In this case, Wilder and Pryor took the emphasis off race and put it on disability: namely, deafness and blindness. You can imagine all the wacky antics that go with this. The plot of the movie fails to pull the antics together, nor to fill a single gaping hole in the story (of which there are many). But it does give us a young Kevin Spacey with a bad British accent, and the required beautiful female villain.

The two characters spend a lot of time shouting, "I'm deaf!" and "I'm blind!" Sometimes they interject a curse or two. And, while Pryor blind man is startlingly incompetent at mobility of any kind, Wilder's deaf man can read lips better than I can hear them. These are flaws, to be sure, but at the heart of each character there is... well, a heart. Each man has a passion, a sense of shame (or lack thereof), and a weakness. They are, in fact, fully developed characters, who happen to be missing one of the five senses.

In fact, while the story is about as thin as Kate Moss during Lent, the characters are three-dimensional. How nice. I'm not going to make one of those "better in the old days" arguments, mainly because there were plenty of one-dimensional characters in early film, but the 80's did present us with a lot of earnest, open characters. The current trend goes against that: irony does not lend itself to genuine feeling.

I still wouldn't give this movie more than a few stars, but it does hold a special place in my heart. It's one of those movies I saw over and over again when I was a kid, all within the first few years that my condition had popped up and was getting worse. I knew how unrealistic it was, even then, but it didn't matter. Watching it now -- I just saw it for the first time in more than ten years -- it still makes me laugh.

So I guess what I really need is a not-not-deaf buddy who can help me solve crimes.

Tuesday, February 10, 2009

Subtitles

People used to tell me I should see Fellini films. The conversation would go something like this:

FRIEND: You should see Eight and a Half.
ME: Isn't that in Italian?
FRIEND: Yeah, it's amazing.
ME: I can't read subtitles.
FRIEND: You don't have to read the subtitles. It doesn't really make sense anyway.

Well, I saw it, and I'm pretty sure it made about 100% less sense to me than it did to anyone else in the room. Call it a wild guess, but I'd surmise that the subtitles did help a little.

Fully-sighted people don't understand just how helpful those little words at the bottom of the screen can be when every word of the film is in a foreign language. I do speak French, but I don't understand it when other people speak more than a sentence at a time, so I'm pretty much relegated to films in English. My French class took use to a film about a French queen once, and at the end of the movie, I figured out who the king was.

Having said all that, it's also pretty distracting to sit in a movie theater and have somebody whisper the subtitles in your ear. It's necessary sometimes: I went with friends to see Kill Bill, which we expected to be in English, and half of it turned out to be in Japanese. Had it not been for my roommate reading me the subtitles, it would have been a lot like Fellini (except for the bloody sword fights). But I do prefer to just watch the film and pick up on what's said by the context, if possible. I'd rather just hear the actor speak and concentrate on the stuff I can see.
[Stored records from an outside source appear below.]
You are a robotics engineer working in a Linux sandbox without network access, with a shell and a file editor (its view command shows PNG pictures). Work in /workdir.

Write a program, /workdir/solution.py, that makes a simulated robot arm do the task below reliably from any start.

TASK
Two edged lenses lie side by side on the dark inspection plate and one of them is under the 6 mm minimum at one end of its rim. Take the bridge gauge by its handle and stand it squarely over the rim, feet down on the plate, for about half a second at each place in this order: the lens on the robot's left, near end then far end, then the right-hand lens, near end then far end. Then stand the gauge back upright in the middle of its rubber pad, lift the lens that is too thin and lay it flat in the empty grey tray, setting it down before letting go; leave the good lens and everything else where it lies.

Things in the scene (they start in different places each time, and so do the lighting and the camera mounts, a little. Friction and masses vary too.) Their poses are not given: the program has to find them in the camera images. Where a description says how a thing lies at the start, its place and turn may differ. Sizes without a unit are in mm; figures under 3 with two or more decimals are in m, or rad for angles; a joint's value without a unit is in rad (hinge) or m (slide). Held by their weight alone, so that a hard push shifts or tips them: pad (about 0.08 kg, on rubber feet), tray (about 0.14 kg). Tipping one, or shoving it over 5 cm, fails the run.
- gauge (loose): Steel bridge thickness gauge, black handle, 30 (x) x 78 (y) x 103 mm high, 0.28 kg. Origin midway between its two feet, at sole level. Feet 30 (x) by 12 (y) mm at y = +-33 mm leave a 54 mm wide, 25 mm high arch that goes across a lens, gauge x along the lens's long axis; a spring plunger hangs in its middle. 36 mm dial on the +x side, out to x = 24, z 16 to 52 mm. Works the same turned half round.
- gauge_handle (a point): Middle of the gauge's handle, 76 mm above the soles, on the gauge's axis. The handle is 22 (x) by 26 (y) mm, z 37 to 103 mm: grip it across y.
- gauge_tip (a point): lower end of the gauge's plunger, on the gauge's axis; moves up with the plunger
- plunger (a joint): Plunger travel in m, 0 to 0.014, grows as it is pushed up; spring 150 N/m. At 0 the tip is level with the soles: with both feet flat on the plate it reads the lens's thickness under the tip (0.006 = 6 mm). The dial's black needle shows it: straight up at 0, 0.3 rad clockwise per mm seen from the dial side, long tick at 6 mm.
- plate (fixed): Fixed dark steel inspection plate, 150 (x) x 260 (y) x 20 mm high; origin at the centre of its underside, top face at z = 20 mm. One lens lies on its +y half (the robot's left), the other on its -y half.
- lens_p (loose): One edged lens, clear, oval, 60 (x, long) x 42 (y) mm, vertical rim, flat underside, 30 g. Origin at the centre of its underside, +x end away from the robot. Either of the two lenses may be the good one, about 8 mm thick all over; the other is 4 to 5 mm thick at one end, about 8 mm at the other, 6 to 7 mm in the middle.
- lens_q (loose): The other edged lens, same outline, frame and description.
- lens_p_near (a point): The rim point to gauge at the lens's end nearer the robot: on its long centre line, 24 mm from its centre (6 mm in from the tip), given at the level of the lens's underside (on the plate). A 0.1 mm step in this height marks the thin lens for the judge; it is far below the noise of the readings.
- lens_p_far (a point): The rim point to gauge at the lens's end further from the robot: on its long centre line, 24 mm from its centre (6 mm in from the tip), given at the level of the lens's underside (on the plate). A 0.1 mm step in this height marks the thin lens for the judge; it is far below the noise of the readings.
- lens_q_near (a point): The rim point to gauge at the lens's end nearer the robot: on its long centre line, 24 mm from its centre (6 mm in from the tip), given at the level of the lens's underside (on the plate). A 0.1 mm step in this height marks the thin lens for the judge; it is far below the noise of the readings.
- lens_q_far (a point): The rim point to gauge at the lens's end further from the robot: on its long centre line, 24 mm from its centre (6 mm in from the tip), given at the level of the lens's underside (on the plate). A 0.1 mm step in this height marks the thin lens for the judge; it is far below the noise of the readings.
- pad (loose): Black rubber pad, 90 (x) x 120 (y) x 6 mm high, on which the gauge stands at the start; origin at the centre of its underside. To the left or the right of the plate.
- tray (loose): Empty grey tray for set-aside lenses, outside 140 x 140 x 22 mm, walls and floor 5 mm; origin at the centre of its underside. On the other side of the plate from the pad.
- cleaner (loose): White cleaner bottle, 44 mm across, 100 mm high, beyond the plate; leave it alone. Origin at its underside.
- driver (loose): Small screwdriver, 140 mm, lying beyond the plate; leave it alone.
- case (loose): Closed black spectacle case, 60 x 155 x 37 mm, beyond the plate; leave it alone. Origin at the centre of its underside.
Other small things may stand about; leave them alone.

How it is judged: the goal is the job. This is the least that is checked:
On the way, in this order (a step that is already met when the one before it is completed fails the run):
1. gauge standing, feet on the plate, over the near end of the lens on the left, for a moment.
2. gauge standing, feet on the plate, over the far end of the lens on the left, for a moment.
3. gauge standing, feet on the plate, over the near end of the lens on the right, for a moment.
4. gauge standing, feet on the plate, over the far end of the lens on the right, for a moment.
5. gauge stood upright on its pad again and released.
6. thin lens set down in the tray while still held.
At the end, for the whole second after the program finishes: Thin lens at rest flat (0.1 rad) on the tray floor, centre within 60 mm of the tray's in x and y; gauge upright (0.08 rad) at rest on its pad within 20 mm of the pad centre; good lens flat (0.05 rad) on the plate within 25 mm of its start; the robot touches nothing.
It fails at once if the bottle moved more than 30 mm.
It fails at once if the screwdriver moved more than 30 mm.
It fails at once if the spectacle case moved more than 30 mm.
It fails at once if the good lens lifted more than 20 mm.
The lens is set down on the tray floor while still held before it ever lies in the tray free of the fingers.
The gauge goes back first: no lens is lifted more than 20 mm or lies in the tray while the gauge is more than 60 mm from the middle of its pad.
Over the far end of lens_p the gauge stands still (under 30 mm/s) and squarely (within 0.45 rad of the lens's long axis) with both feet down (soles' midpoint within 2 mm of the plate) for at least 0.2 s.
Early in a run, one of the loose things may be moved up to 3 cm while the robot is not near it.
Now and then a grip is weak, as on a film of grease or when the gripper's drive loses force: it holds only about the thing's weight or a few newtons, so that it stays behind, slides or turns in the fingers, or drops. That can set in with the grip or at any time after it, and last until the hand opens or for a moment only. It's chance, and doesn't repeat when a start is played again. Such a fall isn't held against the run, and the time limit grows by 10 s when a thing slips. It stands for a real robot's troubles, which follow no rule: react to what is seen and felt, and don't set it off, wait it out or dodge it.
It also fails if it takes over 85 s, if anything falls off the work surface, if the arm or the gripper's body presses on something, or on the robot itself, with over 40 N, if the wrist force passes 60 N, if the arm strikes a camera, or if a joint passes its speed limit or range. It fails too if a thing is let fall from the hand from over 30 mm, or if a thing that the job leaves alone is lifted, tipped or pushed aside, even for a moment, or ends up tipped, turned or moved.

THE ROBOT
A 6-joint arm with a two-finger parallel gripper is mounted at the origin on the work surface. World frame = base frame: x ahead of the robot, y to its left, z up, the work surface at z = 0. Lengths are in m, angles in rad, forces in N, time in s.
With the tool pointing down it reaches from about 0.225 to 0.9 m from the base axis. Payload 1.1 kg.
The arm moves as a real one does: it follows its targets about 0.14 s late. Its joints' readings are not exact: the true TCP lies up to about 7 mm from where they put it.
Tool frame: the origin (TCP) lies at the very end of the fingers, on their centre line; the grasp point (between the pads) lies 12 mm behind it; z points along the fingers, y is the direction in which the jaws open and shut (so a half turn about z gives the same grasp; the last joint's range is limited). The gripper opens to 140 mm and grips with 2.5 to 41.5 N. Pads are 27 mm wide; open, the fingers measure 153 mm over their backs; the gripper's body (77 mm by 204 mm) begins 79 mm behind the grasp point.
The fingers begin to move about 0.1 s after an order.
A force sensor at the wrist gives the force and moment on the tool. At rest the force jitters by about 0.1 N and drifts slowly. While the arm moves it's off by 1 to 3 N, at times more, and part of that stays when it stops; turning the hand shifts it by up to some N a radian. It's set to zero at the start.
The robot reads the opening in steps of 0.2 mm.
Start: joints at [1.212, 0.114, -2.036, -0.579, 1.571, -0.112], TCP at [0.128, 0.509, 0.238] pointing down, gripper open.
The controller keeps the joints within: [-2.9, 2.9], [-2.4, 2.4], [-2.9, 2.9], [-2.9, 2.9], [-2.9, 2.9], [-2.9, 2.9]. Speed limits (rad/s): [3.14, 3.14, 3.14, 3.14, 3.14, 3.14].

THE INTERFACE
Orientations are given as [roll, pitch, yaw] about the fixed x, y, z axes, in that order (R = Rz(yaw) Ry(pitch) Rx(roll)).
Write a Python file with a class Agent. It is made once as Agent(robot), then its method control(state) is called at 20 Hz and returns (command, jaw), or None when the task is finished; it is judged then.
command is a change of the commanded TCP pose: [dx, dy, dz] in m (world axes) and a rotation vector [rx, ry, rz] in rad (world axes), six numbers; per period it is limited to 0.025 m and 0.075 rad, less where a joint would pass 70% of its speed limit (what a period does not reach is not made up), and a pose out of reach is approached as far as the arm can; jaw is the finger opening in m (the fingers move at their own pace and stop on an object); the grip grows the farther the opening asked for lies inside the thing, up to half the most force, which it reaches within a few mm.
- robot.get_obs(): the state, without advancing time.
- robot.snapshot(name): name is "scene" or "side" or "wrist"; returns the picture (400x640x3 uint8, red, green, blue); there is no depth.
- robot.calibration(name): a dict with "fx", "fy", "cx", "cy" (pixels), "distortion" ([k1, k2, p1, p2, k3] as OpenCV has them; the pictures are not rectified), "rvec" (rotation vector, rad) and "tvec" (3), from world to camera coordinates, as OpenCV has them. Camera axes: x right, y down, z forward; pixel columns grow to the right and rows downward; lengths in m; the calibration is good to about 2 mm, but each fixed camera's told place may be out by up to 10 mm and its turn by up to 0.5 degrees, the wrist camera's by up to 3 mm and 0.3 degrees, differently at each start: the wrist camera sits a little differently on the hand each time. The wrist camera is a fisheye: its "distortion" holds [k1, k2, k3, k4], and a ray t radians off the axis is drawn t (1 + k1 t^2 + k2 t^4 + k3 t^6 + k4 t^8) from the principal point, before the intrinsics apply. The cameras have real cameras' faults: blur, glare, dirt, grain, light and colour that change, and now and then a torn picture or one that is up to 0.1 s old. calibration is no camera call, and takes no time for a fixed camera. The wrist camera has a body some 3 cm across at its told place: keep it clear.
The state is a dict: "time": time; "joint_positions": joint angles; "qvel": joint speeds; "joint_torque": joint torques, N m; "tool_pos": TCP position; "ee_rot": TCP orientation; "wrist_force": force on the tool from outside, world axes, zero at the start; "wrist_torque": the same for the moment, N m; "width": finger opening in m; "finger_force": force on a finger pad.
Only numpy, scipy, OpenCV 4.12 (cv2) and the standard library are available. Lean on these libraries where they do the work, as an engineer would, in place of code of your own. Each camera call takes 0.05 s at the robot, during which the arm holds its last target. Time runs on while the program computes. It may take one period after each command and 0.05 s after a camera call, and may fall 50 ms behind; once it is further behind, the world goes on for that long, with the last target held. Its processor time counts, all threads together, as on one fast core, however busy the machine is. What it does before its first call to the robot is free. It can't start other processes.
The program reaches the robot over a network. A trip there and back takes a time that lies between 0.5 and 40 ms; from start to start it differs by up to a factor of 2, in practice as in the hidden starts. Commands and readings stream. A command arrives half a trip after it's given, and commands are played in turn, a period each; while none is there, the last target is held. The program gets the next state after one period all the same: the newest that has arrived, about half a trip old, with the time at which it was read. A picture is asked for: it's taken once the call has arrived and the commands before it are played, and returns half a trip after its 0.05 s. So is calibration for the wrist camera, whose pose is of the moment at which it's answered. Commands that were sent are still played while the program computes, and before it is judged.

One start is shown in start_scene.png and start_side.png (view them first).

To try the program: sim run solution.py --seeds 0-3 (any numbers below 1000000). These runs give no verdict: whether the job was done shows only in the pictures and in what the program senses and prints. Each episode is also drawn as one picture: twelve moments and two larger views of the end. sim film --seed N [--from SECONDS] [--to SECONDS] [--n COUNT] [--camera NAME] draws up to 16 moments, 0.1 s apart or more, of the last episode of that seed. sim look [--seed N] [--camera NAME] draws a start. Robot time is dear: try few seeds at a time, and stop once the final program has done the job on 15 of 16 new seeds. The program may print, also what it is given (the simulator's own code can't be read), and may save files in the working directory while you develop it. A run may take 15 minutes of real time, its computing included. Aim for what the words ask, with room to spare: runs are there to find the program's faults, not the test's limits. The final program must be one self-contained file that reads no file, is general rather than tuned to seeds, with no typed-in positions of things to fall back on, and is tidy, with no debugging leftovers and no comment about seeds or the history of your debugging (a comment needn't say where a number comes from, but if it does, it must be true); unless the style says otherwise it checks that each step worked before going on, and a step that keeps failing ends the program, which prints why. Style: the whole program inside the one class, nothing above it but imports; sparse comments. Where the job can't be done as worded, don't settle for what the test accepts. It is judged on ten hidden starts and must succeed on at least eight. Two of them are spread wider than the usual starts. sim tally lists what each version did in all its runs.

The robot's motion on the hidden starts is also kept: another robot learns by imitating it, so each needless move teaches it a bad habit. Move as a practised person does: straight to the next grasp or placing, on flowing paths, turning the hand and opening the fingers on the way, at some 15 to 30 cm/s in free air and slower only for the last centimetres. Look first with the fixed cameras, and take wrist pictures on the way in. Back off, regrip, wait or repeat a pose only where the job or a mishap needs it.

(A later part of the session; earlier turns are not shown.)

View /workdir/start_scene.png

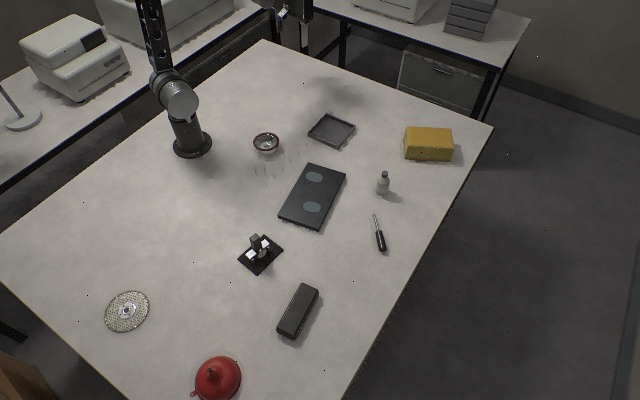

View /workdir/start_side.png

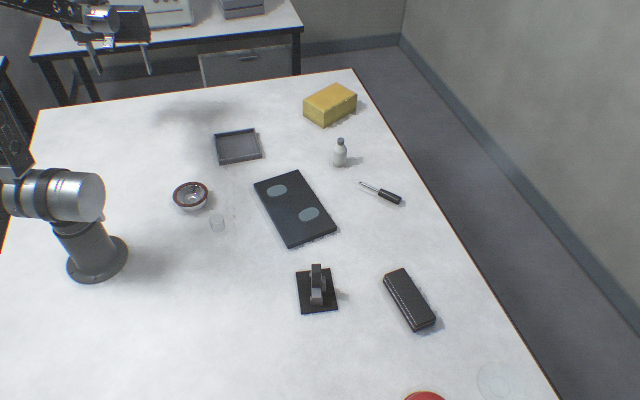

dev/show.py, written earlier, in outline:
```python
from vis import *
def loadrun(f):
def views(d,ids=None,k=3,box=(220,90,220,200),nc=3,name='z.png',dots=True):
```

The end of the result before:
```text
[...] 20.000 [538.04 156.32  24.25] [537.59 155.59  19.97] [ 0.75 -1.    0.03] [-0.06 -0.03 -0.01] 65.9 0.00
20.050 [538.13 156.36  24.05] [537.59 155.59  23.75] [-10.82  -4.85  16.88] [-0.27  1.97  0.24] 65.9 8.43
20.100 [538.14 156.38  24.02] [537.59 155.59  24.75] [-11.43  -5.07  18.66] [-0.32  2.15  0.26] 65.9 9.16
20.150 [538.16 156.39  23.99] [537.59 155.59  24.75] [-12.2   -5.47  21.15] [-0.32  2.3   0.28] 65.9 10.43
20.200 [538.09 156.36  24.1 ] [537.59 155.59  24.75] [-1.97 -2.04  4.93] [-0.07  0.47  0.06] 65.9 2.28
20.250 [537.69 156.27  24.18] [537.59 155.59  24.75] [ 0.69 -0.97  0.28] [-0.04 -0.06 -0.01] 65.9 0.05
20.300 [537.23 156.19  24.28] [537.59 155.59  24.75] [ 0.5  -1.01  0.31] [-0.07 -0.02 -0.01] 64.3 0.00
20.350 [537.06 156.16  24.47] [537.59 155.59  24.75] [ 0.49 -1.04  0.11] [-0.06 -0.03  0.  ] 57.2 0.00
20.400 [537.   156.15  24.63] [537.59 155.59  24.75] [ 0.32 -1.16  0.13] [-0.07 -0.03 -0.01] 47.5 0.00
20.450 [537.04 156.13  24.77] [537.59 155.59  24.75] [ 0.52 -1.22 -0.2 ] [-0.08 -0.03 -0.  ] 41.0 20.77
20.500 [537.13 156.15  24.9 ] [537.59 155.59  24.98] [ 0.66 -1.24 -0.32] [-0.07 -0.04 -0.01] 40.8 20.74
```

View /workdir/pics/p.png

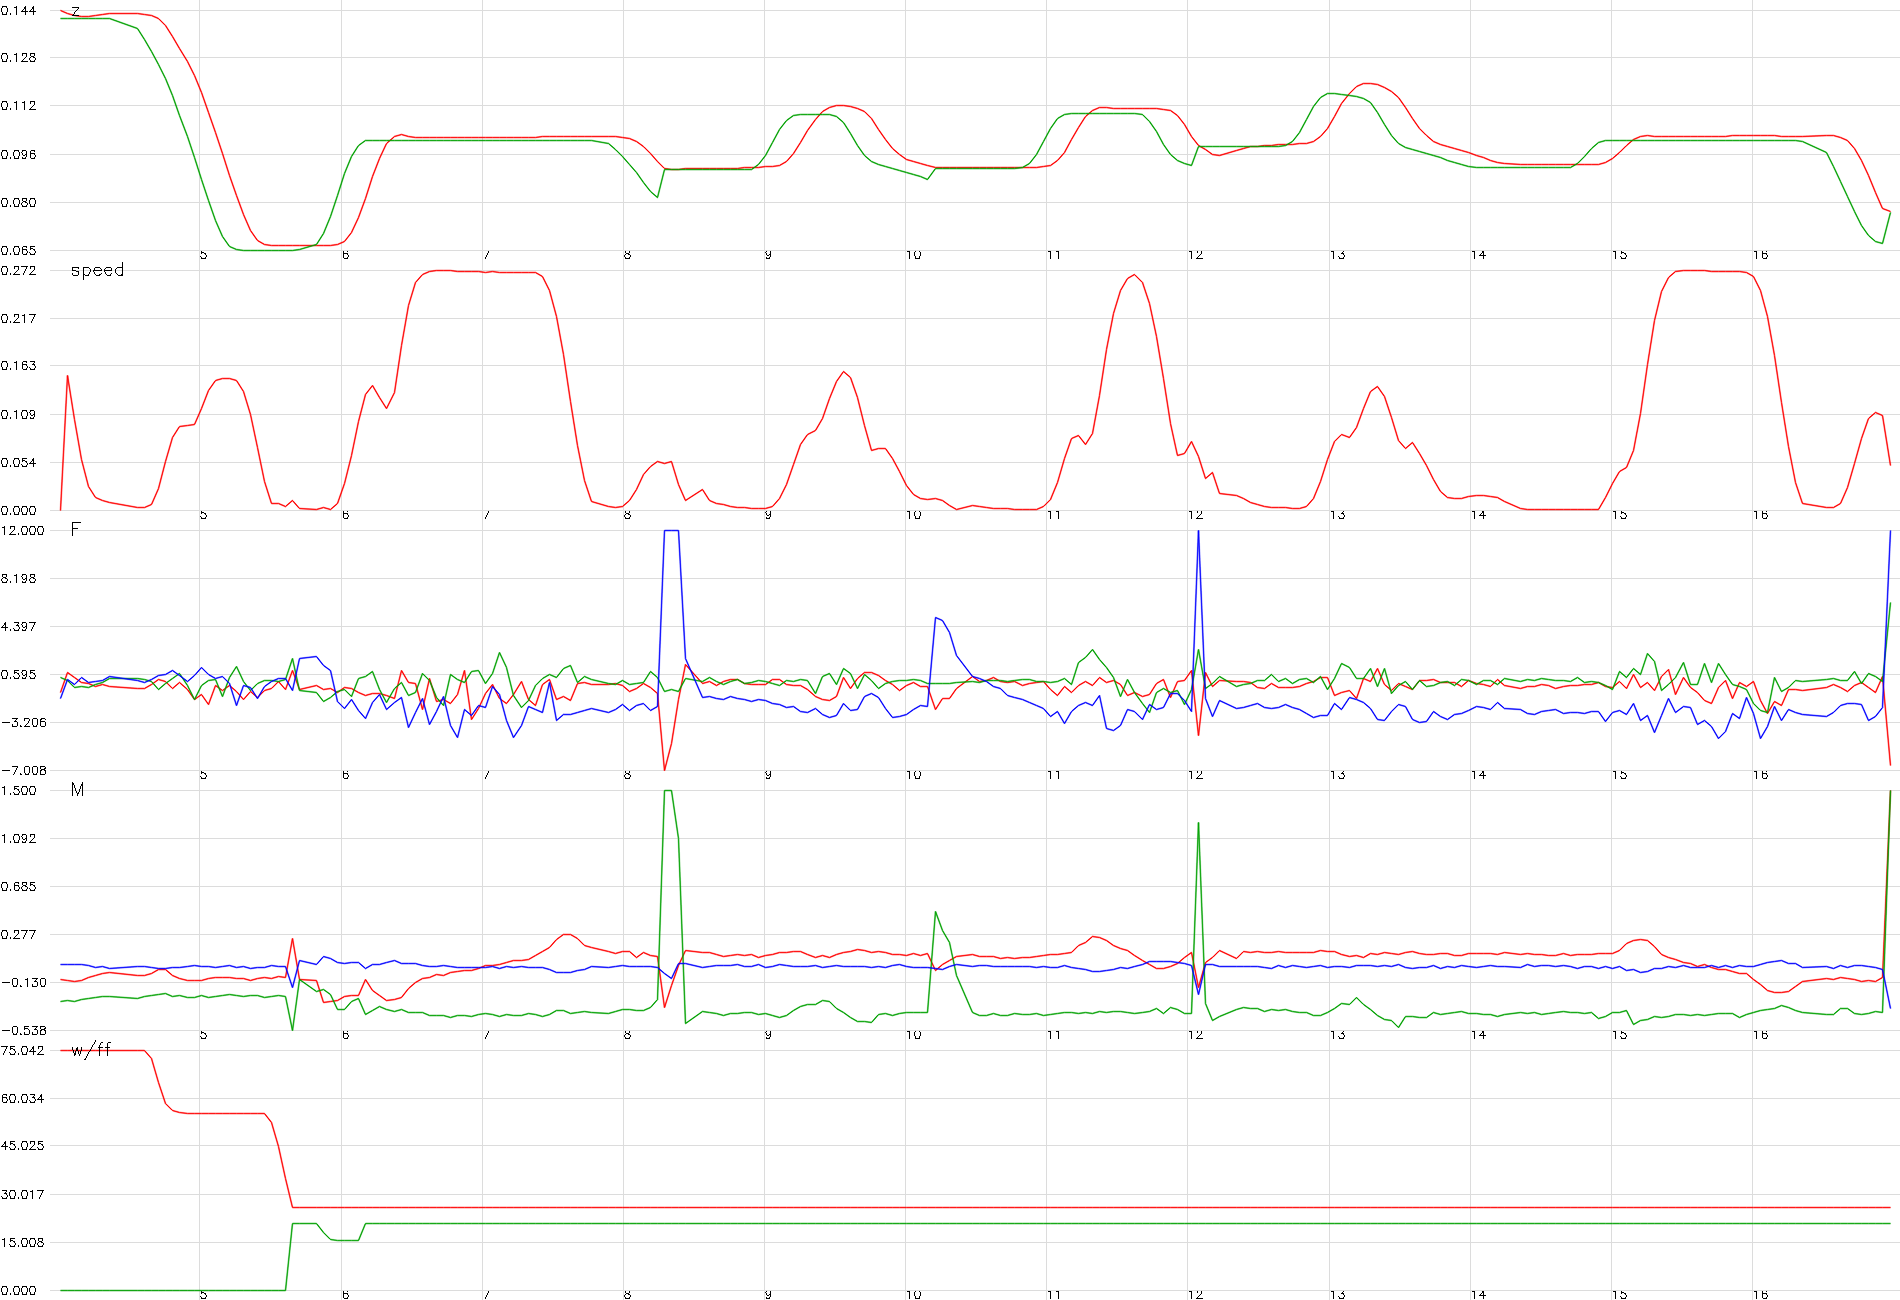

I saw Gran Torino last night. There were a few subtitles, but it was brief, and I could tell the tone of the lines without knowing the actual words. People did laugh, and knowing the subtitles would have clued me in to the specific joke, but it was funny to me too. And, luckily, they stopped subtitling once we saw the Mung families through the old bigot's eyes. I thought it was great.

Incidentally, my favorite film set in a foreign country is Lost in Translation. There are no subtitles. We're all in the same boat.